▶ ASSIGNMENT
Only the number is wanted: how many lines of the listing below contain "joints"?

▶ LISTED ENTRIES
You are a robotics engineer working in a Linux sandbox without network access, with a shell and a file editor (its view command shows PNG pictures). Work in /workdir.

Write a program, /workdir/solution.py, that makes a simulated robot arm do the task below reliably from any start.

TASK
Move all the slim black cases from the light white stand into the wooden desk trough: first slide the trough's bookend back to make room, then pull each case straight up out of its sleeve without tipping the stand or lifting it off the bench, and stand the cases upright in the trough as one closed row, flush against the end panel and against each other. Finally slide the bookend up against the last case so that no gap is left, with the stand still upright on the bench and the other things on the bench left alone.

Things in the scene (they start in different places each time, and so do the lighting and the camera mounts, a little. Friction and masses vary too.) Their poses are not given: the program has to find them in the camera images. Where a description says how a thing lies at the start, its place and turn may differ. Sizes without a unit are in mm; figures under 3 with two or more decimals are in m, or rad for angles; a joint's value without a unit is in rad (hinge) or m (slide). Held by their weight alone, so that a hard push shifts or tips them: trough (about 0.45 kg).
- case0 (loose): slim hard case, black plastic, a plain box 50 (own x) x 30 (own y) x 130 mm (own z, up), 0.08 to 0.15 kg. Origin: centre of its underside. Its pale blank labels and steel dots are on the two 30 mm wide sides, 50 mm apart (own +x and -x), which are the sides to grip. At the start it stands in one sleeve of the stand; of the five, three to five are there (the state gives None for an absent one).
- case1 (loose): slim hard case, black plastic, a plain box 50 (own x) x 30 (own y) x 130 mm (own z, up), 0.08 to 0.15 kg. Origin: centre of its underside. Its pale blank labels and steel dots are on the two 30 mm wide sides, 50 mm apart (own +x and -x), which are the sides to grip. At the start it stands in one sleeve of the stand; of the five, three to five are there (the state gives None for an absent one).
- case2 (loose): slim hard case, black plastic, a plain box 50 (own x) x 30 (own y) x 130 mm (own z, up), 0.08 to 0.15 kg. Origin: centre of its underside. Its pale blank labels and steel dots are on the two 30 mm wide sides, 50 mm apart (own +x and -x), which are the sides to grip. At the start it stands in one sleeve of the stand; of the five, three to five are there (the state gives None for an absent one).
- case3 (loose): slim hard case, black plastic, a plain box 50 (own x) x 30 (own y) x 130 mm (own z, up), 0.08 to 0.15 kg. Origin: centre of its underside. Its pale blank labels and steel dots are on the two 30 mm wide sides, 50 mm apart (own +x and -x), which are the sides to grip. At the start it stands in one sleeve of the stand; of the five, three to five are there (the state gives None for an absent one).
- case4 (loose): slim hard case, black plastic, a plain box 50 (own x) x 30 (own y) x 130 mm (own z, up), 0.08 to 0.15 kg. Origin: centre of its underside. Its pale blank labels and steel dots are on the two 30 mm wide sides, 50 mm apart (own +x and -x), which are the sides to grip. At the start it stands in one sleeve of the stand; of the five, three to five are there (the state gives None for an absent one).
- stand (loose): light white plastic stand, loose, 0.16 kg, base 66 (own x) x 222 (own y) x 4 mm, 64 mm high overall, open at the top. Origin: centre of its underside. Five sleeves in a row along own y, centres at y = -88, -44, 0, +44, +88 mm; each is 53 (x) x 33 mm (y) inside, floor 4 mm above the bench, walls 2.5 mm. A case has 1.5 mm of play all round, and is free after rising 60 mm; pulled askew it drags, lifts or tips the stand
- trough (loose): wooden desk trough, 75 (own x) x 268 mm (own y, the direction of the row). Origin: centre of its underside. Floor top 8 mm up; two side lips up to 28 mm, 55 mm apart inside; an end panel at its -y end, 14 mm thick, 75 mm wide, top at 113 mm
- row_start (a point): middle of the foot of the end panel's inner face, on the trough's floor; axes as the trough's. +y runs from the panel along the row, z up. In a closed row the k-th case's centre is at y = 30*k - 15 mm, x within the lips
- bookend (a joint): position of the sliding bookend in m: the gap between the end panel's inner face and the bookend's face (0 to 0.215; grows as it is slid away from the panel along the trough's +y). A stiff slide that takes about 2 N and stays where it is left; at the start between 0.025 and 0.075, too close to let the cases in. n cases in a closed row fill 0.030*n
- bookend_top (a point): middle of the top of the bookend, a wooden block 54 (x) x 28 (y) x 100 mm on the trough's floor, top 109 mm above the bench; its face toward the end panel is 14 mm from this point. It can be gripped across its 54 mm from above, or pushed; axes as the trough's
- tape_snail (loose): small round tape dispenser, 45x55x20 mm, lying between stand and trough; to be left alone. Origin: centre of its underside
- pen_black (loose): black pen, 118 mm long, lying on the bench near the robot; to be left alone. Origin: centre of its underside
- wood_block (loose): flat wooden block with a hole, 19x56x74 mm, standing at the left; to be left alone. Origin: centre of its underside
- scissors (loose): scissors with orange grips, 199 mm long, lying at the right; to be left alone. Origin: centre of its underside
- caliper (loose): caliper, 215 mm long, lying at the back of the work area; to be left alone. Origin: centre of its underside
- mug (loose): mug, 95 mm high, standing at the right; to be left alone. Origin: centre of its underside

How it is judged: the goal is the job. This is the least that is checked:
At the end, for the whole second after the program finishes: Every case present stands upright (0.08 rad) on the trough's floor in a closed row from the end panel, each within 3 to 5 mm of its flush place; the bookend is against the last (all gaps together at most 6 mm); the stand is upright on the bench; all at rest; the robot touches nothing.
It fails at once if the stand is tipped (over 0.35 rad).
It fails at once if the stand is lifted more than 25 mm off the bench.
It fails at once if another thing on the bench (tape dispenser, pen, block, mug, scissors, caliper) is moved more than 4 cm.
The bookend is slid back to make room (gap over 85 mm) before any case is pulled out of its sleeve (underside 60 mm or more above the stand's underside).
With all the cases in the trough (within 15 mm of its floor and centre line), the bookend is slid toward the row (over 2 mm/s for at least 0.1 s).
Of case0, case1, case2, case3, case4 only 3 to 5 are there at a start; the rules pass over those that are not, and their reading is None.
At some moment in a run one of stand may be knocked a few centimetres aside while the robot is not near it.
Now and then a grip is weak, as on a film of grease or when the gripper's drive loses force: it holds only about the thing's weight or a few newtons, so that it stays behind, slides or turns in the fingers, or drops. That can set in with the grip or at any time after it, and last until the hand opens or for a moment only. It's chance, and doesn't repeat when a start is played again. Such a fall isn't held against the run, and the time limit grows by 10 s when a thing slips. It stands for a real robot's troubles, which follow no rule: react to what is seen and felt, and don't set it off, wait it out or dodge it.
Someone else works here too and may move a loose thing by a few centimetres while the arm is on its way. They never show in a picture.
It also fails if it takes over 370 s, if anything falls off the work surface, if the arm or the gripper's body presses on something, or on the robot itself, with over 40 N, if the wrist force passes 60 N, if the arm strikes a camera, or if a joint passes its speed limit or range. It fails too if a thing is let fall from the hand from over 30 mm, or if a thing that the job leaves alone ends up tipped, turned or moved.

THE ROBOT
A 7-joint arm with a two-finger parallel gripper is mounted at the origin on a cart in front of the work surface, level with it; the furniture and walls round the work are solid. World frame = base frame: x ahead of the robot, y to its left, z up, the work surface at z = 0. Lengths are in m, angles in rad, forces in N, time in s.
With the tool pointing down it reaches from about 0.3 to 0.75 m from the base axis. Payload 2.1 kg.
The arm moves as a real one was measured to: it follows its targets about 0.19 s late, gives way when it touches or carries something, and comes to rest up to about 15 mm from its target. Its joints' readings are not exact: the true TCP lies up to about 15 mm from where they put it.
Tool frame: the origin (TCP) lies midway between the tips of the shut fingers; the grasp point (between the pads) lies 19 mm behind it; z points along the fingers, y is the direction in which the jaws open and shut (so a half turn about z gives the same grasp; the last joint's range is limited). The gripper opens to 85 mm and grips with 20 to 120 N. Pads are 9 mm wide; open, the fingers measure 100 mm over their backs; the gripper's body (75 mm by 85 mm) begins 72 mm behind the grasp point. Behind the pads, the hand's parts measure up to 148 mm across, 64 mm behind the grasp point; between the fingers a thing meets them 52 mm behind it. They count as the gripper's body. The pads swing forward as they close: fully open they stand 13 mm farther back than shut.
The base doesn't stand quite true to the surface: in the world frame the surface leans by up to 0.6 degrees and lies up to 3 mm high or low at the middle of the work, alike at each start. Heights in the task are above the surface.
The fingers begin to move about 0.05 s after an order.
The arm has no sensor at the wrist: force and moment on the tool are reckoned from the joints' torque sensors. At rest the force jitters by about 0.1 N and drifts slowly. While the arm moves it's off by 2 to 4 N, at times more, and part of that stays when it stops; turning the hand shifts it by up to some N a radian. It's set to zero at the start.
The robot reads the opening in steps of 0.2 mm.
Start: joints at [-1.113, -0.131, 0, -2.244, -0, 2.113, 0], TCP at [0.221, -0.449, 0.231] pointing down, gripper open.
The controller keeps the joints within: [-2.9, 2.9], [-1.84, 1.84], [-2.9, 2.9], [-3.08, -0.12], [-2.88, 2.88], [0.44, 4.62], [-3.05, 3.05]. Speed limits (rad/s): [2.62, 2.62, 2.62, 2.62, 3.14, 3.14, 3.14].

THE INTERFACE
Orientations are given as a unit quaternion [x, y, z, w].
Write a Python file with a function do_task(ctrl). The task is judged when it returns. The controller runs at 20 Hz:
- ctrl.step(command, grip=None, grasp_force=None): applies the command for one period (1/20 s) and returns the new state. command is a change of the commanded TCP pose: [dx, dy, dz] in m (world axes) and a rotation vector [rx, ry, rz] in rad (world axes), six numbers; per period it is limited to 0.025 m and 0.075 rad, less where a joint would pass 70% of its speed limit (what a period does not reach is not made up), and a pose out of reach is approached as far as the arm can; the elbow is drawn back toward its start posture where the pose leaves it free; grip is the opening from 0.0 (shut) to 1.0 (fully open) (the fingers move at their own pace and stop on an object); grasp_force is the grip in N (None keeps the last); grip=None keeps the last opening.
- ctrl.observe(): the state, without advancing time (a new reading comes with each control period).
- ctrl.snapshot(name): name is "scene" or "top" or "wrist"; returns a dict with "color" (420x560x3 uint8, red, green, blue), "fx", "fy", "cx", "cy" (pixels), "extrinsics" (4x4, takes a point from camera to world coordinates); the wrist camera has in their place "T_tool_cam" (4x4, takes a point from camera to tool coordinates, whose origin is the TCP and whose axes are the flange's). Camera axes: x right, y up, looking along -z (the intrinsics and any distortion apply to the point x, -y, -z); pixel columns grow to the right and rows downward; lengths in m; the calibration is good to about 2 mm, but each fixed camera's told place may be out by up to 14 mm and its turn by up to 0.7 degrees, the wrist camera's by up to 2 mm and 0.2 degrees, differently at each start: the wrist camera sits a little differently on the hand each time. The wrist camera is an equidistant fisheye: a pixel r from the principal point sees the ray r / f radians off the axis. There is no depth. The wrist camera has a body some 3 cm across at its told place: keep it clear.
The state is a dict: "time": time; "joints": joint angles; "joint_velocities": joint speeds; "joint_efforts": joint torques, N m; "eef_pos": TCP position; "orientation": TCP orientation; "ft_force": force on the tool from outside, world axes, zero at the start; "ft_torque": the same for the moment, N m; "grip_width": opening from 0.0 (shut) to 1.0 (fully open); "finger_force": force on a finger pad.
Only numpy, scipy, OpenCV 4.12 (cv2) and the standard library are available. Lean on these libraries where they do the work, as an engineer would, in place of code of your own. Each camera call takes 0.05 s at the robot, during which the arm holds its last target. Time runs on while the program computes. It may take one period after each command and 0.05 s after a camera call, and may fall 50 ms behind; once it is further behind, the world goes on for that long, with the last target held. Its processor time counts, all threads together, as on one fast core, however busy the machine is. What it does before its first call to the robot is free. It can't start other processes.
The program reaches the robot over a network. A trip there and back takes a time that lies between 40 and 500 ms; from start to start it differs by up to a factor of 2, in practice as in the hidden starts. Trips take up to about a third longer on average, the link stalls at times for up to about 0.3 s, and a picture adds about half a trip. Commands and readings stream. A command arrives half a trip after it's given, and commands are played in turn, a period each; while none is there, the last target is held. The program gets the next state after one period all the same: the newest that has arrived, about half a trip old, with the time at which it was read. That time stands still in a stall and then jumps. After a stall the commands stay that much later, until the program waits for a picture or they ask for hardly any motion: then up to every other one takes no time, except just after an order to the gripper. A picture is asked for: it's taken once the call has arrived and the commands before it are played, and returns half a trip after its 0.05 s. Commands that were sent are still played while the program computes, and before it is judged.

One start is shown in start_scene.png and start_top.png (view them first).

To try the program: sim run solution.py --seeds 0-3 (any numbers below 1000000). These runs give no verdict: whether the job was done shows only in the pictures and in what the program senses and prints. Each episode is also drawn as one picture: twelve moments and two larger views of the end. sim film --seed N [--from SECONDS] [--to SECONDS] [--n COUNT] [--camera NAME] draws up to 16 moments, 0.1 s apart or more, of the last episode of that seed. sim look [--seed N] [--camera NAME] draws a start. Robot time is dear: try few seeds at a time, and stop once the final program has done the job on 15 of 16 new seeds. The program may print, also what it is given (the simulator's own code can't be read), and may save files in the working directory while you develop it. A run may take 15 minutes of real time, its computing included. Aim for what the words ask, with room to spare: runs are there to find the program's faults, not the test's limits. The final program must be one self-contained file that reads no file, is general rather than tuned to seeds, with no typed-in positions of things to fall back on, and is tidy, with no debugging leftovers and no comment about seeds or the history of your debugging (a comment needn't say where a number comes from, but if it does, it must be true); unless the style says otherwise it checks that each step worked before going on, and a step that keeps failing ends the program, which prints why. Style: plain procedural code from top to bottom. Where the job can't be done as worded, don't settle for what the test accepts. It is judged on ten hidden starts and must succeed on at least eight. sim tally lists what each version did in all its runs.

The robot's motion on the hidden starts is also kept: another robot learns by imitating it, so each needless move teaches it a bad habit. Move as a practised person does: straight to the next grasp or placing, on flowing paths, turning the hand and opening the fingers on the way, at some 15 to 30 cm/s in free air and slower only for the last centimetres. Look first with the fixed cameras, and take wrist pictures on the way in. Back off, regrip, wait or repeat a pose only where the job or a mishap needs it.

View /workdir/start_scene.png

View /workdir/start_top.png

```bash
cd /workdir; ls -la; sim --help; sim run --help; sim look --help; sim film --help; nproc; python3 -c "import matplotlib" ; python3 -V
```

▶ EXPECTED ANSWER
5